En la industria, los modelos comerciales basados en servicios, como el alquiler, el uso compartido y el pago por uso, son identificados por la fundación británica como medidas que pueden aumentar la intensidad del uso de productos y activos, como edificios y vehículos. Como resultado, se estima que sería posible reducir significativamente la demanda de acero virgen, aluminio, cemento y plástico; además de reducir las emisiones asociadas a la producción de estos artículos. Se considera el reciclaje de los materiales utilizados para producirlos otra estrategia. Según una estimación de la Fundación Ellen MacArthur, un enfoque de economía circular reduciría las emisiones globales de CO2 de estos materiales industriales en 3.700 millones de toneladas por año para 2050.

En cuanto al plástico, estrategias como la eliminación, reutilización y reciclaje de residuos reducirían en un 25% las emisiones asociadas a la producción, uso y fin de vida de estos materiales. El modelo también se ve como una propuesta rentable. Para el 2040, en comparación con el escenario actual, se estima que el sistema podría generar ahorros de US $ 200 mil millones por año y crear 700.000 empleos netos adicionales.

En el sistema alimentario, la aplicación de prácticas de agricultura regenerativa y la eliminación de residuos a lo largo de toda la cadena de suministro son algunos de los métodos capaces de secuestrar el carbono del suelo y evitar las emisiones relacionadas con los alimentos no consumidos. Ejemplos de estas prácticas son la rotación de cultivos en la misma tierra y la reutilización de residuos de cultivos como fertilizante natural, ya que la mayoría de estos residuos terminan en vertederos o botaderos, que liberan metano durante la descomposición.
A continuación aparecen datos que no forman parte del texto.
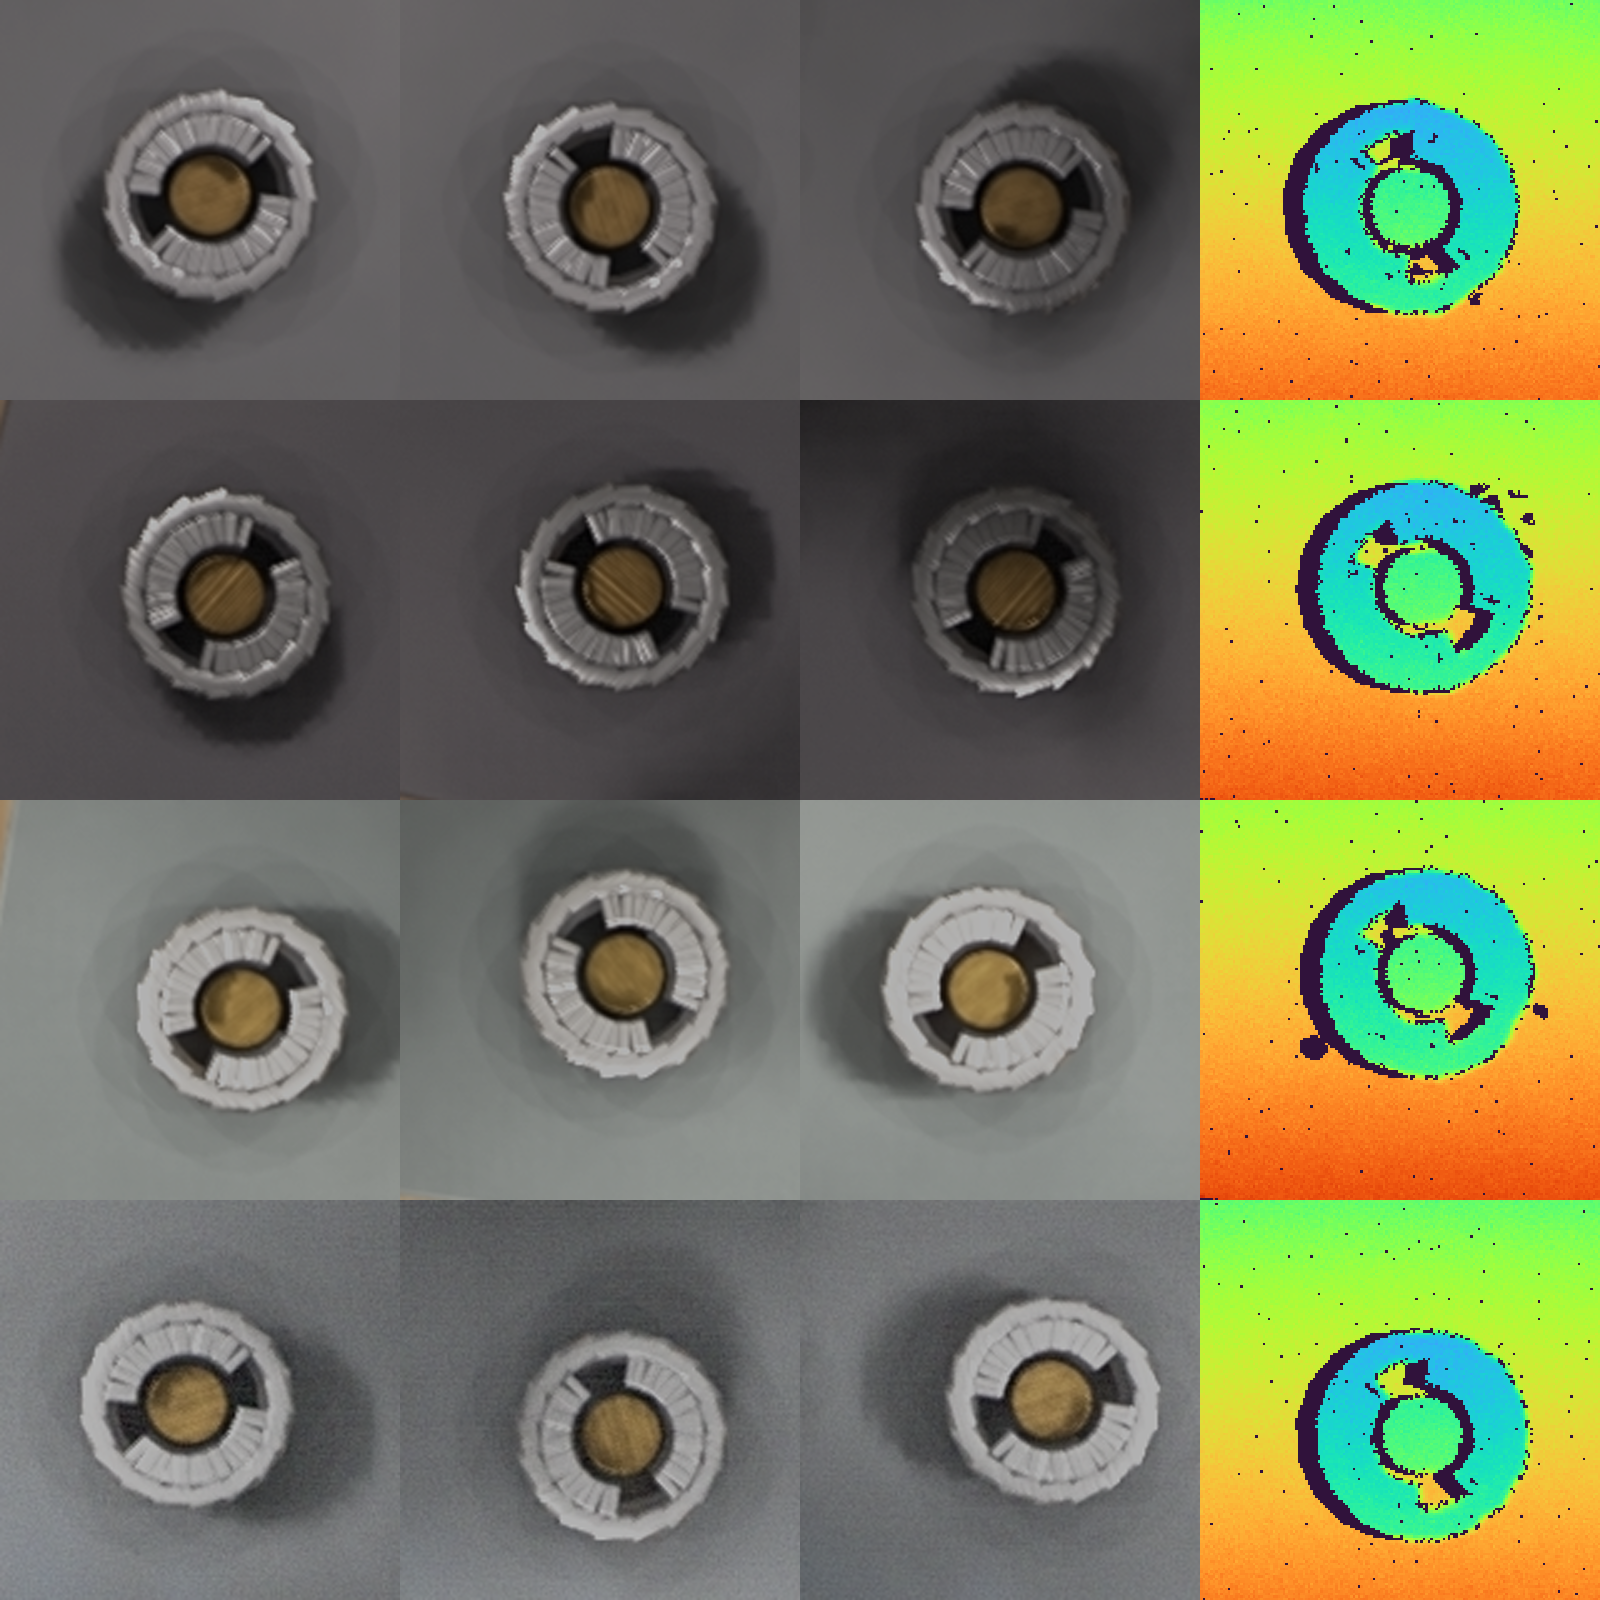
Se estima que la implementación de un modelo comercial lineal en la industria alimentaria reduciría las emisiones en 5.600 millones de toneladas de CO2 por año para 2050. Los beneficios económicos de implementar todas las estrategias circulares descritas en el estudio para el sector se estiman en US $ 700 mil millones por año a mediados del siglo XXI.

Pandemia y el escenario brasileño

La pandemia de Covid-19 aceleró el sentido de urgencia por una transición económica sostenible. Para la directora ejecutiva de la Fundación Ellen MacArthur para América Latina, uno de los ejemplos que demuestran este movimiento es la coalición de economía circular recién lanzada para América Latina y el Caribe.
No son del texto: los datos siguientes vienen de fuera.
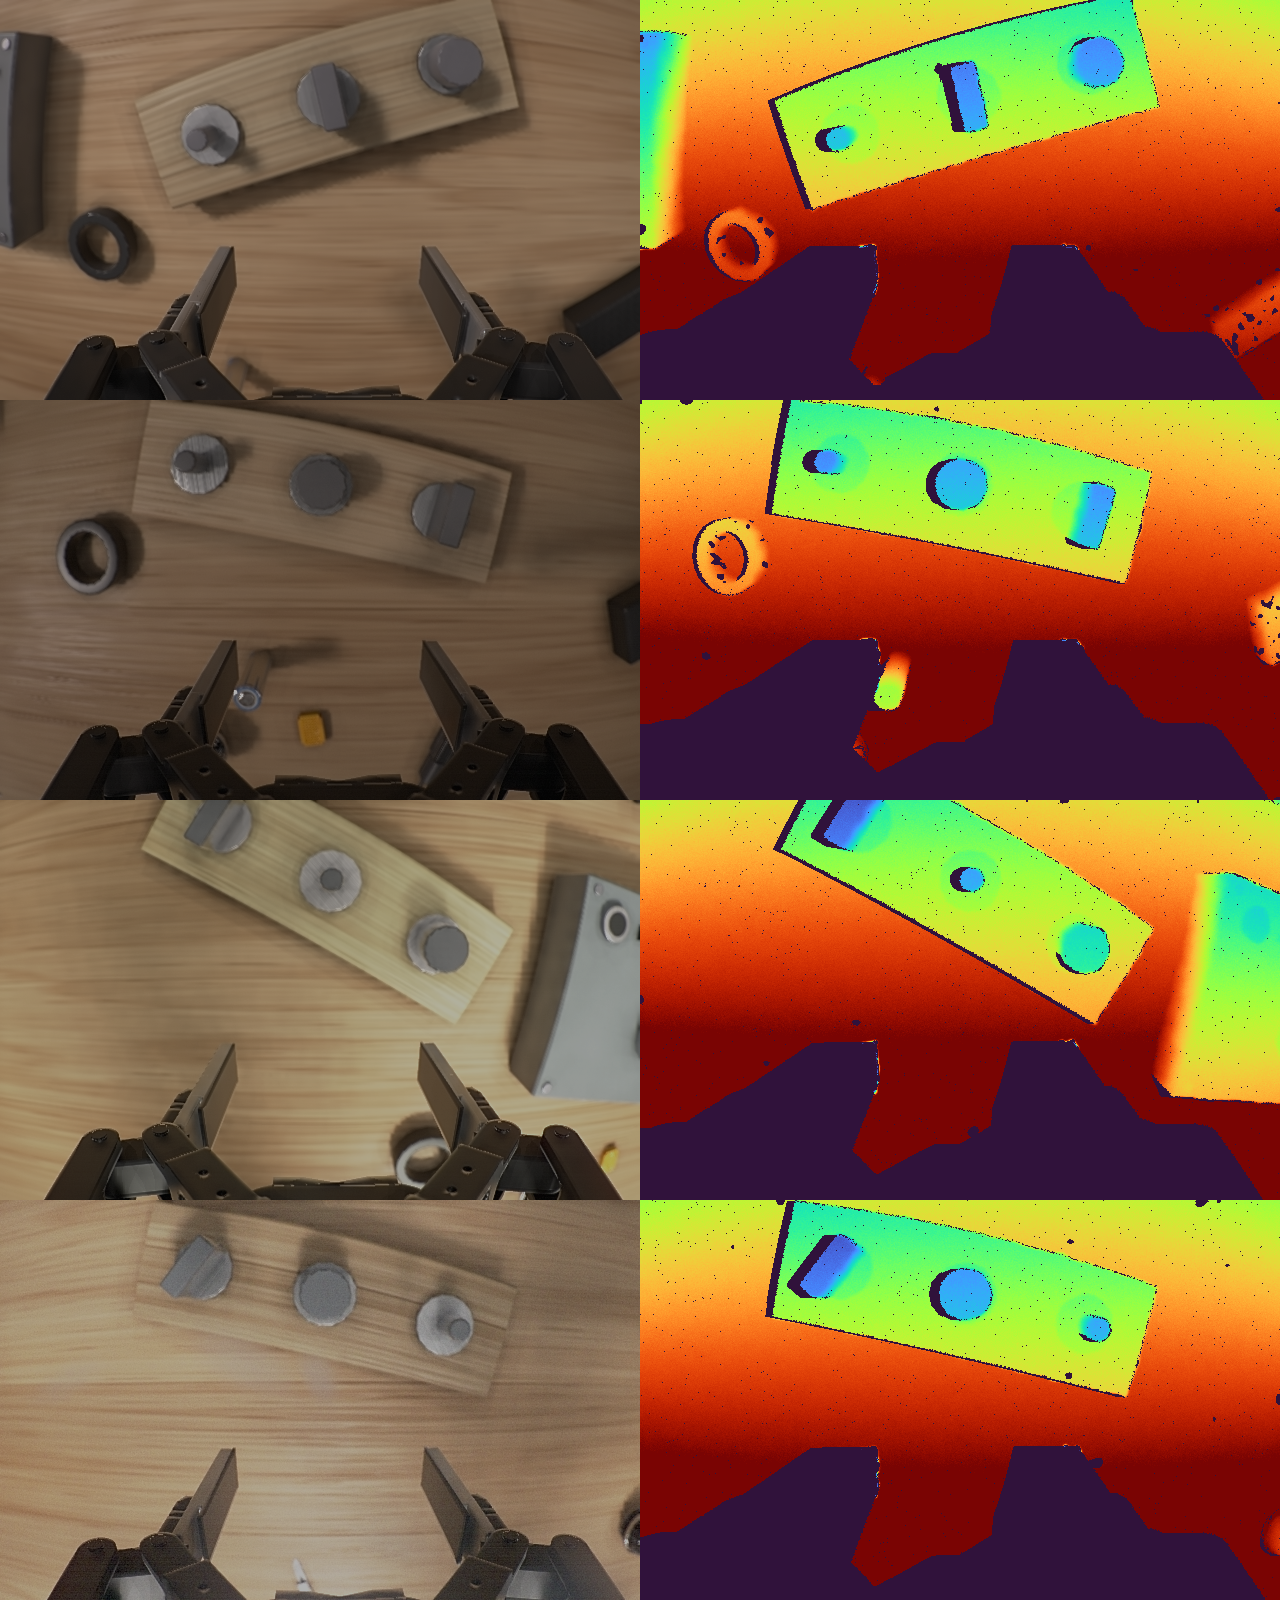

Santiago evalúa la iniciativa, lanzada en febrero de 2021, como "un hito regional" que señala el crecimiento de un modelo que ya se está expandiendo en países como Chile, Ecuador, Colombia y Costa Rica. En Brasil, varias empresas ya adoptan parcial o totalmente los conceptos de economía circular. El país también es una de las 70 naciones que lideran una iniciativa para definir estándares internacionales en el tema, los cuales se están discutiendo en el ámbito de la Organización Internacional de Normalización (ISO, sus siglas en inglés).
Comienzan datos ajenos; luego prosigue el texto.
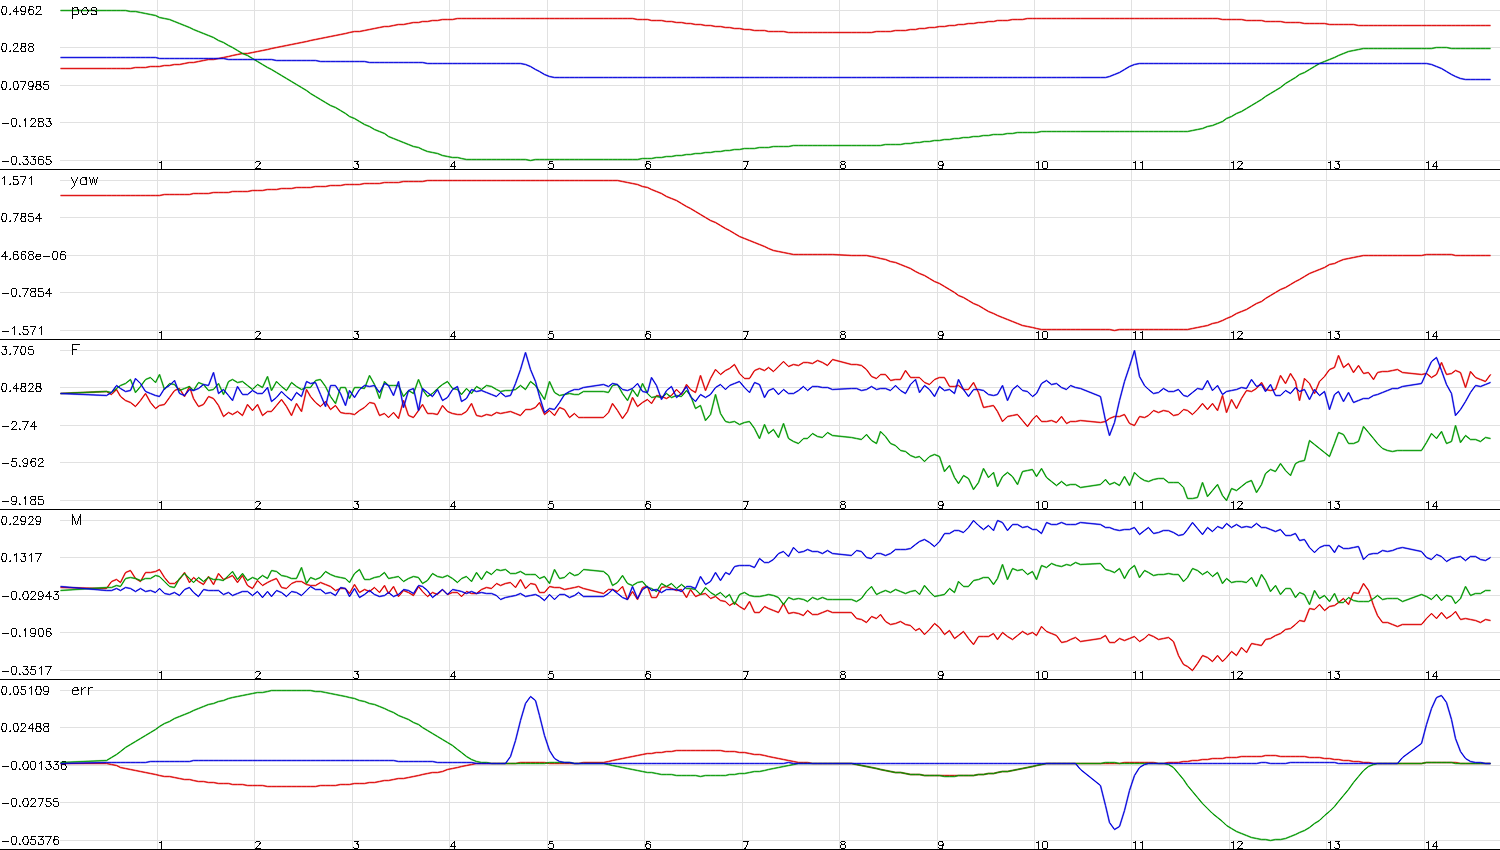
Según Santiago, en los últimos cinco años, la economía circular ha ganado una presencia más significativa en la agenda de las empresas y startups nacionales, especialmente en los gobiernos municipales y en la academia. La ausencia de políticas públicas federales, sin embargo, se ve como un impedimento para que las estrategias regenerativas se expandan más allá de algunas ciudades, como Curitiba y São Paulo, esta última se considera una referencia en el país, con mecanismos como la eliminación y reutilización de plásticos y circularidad de la cadena alimentaria.

Para que esta transición sea nacional, la organización no gubernamental que trabaja para promover la economía circular considera que entidades, industrias, sociedad civil, organizaciones civiles y gobiernos deben enfrentarse el compromiso. "La falta de un proyecto de economía que regenere la naturaleza es un gran cuello de botella en Brasil en comparación con otros en la región de América Latina", evalúa el especialista en prácticas sostenibles. "Porque las iniciativas aisladas son mejoras en el sistema lineal, pero deben unirse. La transición a la economía circular no es un cambio único. Es un cambio sistémico ".